Chronique désenchantée de ses années passées dans la capitale allemande, Christopher Isherwood fait, à travers une série de personnages fictifs inspirés de rencontres réelles, le portrait d’un pays aux prises avec le national-socialisme et raconte la descente aux enfers d’une ville qui était jusque-là synonyme de liberté d’esprit et de mœurs.
Paru en 1939, traduit pour la première fois en français en 1946, Adieu à Berlin passa dès 1951 des rayons des librairies à la scène, date à laquelle John Van Druten en tira une pièce de théâtre intitulée I Am A Camera.
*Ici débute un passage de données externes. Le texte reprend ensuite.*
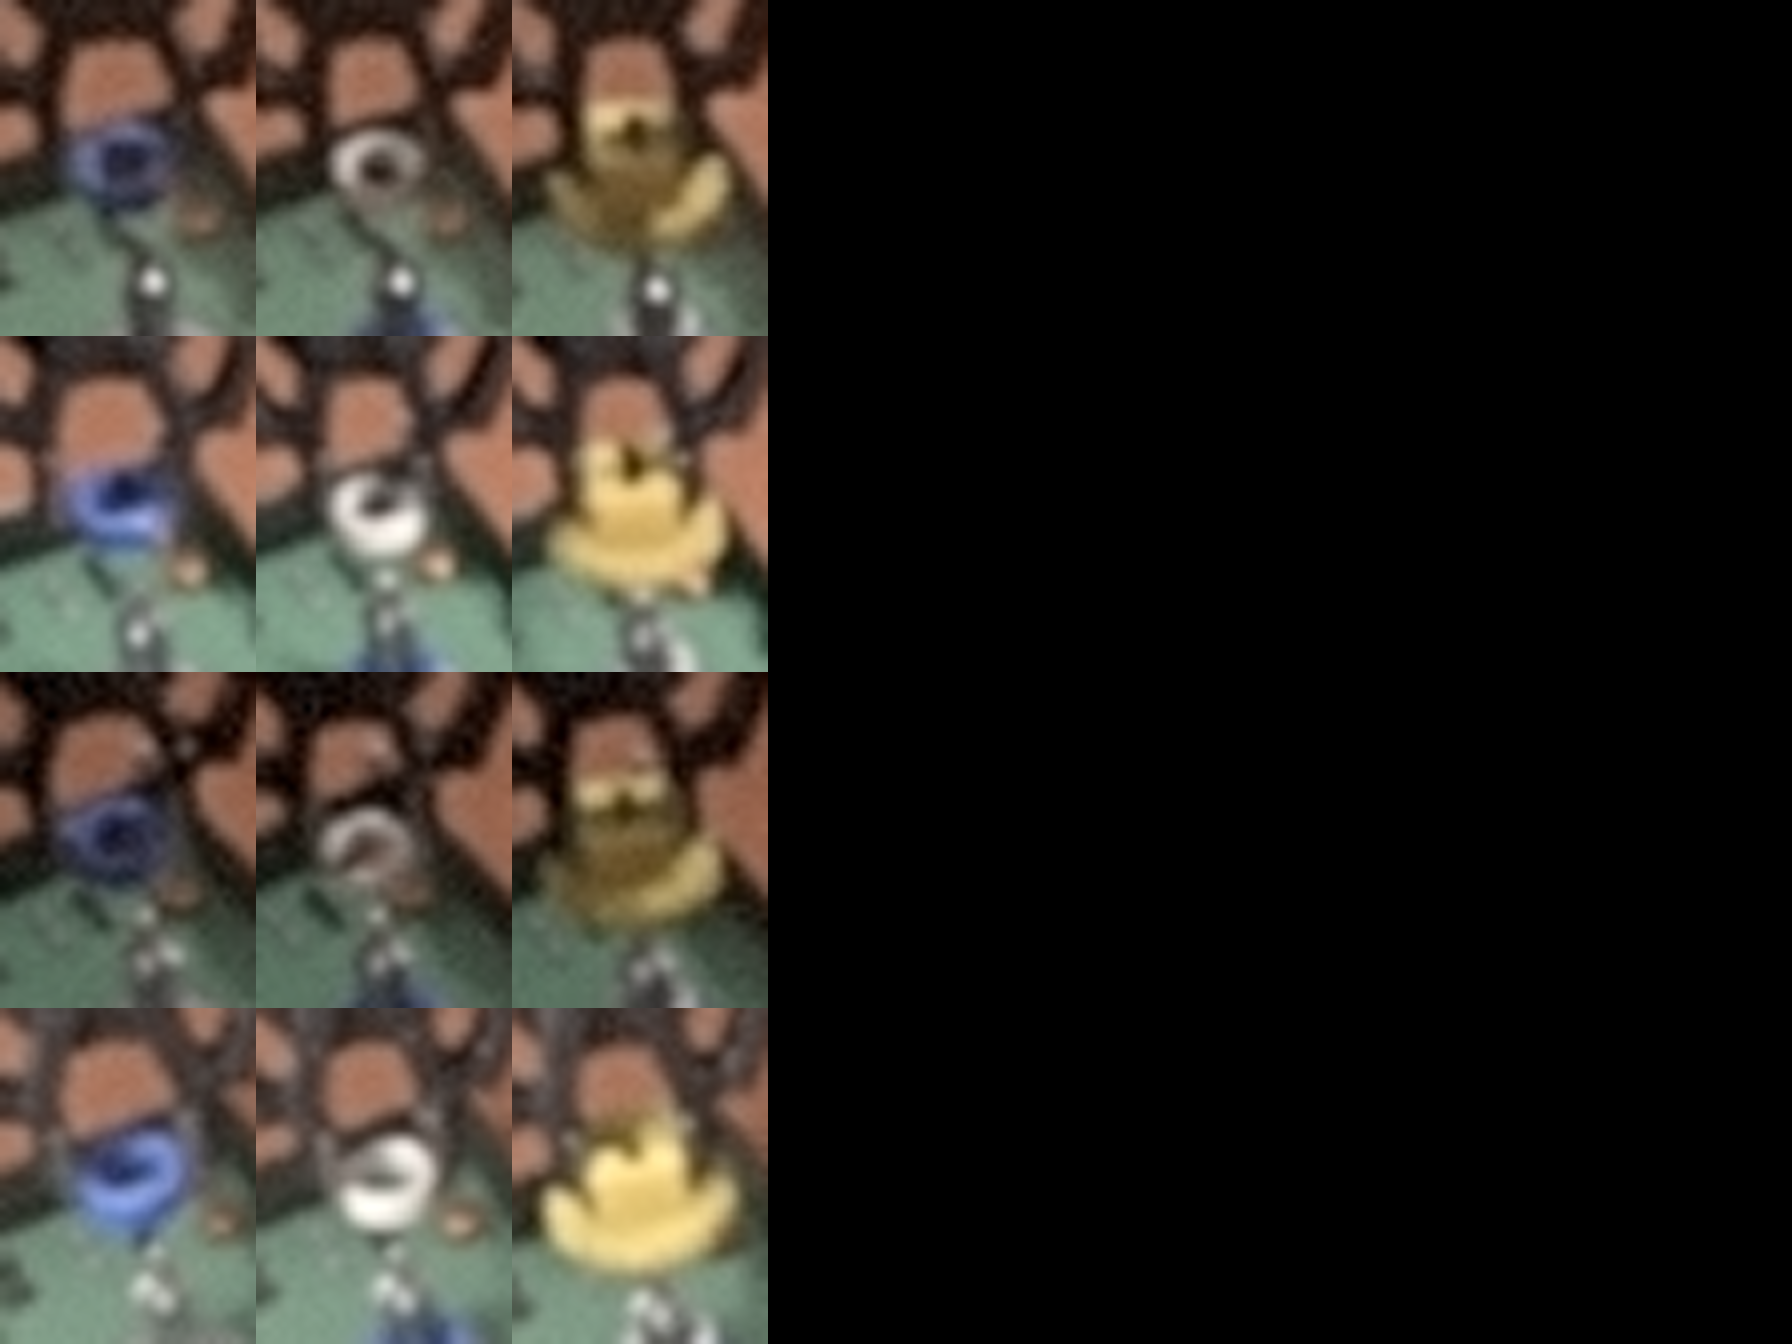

S’ensuivirent un film adapté de la pièce de théâtre en 1955, une comédie musicale (Cabaret) en 1966 et un film adapté de la comédie musicale en 1972.
Adieu à Berlin peut se lire comme un roman autobiographique ou un recueil de nouvelles (ce qu’il était à la base) : Journal à Berlin (automne 1930), Sally Bowles, Ile de Ruegen (été 1931), Les Nowak, Les Landauer, Journal à Berlin (hiver 1932-1933). Sally Bowles est la partie la plus connue et discutée (et celle qui aura inspiré la comédie musicale) mais la plus marquante est sans conteste la dernière, qui revient sur les évènements de 1932-1933 : la montée en puissance du nazisme, le boycott des magasins juifs, les lynchages, etc.
Ce n’est pas la peine de tenter des explications ou de parler politique. La voici déjà en train de s’adapter, comme elle s’adaptera à n’importe quel nouveau régime. (…) Des milliers de gens pareils à Frl. Schroeder sont en voie d’acclimatation. Après tout, quel que soit le régime au pouvoir, ils sont bien obligés de vivre dans cette ville. – p.279
Avec un art maitrisé de l’allusion et de l’ellipse, Christopher Isherwood évoque indirectement et sans emphase la tempête nazie qui menace. Il observe plus qu’il ne critique, ses opinions personnelles sont plus sous-entendues que réellement énoncées. Il ne s’implique en rien et est tellement en retrait qu’on en viendrait presque à le trouver antipathique. Mais ce recul est volontaire et assumé : “[il est] une caméra braquée, absolument passive, qui enregistre et ne pense pas.” Christopher Isherwood a choisi de ne porter de jugement d’aucune sorte, il laisse au lecteur le soin de se faire son propre avis sur les actes de chacun.
Je suis une caméra braquée, absolument passive, qui enregistre et ne pense pas. Qui enregistre l’homme en train de se raser à la fenêtre d’en face et la femme en kimono qui se lave les cheveux. Un jour, il faudra développer tout cela, l’imprimer avec soin, le fixer. – p.13
Malgré le sujet sérieux, Christopher décrit avec humour et ironie la vie dans le Berlin des années 30, ses cabarets, ses bars mal famés, la montée de l’antisémitisme. Lui qui traversa la Manche pour vivre librement son homosexualité et profiter d’un Berlin frivole devint le témoin muet d’événements qui auront à jamais changé le monde, des événements si atroces que “même à présent [il] ne parvient pas à croire que rien de tout cela ait vraiment existé”.
“Vous êtes en train de préparer la guerre” (…)
“C’est absolument faux. Le Führer ne veut pas la guerre. Notre programme, c’est la paix, dans l’honneur. Cependant, ajoute-t-il avec une lueur nostalgique dans l’expression, la guerre, cela peut être quelque chose de beau, vous savez ! Pensez aux Grecs de l’Antiquité !”
Je rétorque :
“Les Grecs de l’Antiquité ne se servaient pas de gaz asphyxiants”. – p.134
Adieu à Berlin – Christopher Isherwood | Grasset
Adieu à Berlin, d’où a été tiré le célèbre film Cabaret, est le chef-d’œuvre de Christopher Isherwood, un des plus grands écrivains anglo-saxons du XXe siècle. Dans le Berlin de l’entre-deux-guerres, capitale de toutes les avant-gardes et de toutes les audaces, un jeune Anglais loue une chambre chez l’envahissante et sympathique Fräulein Schroeder. Il y fait la connaissance de Sally Bowles, jeune chanteuse de cabaret convaincue qu’elle deviendra une star. Et voici la vie de bohème, sortir tous les soirs, escroquer des riches, fréquenter une héritière et aimer un couple de garçons qui se déchire. Chronique de la fin d’un monde, des derniers jours de plaisir et des premiers jours du nazisme. Quand l’enfer rencontre le paradis.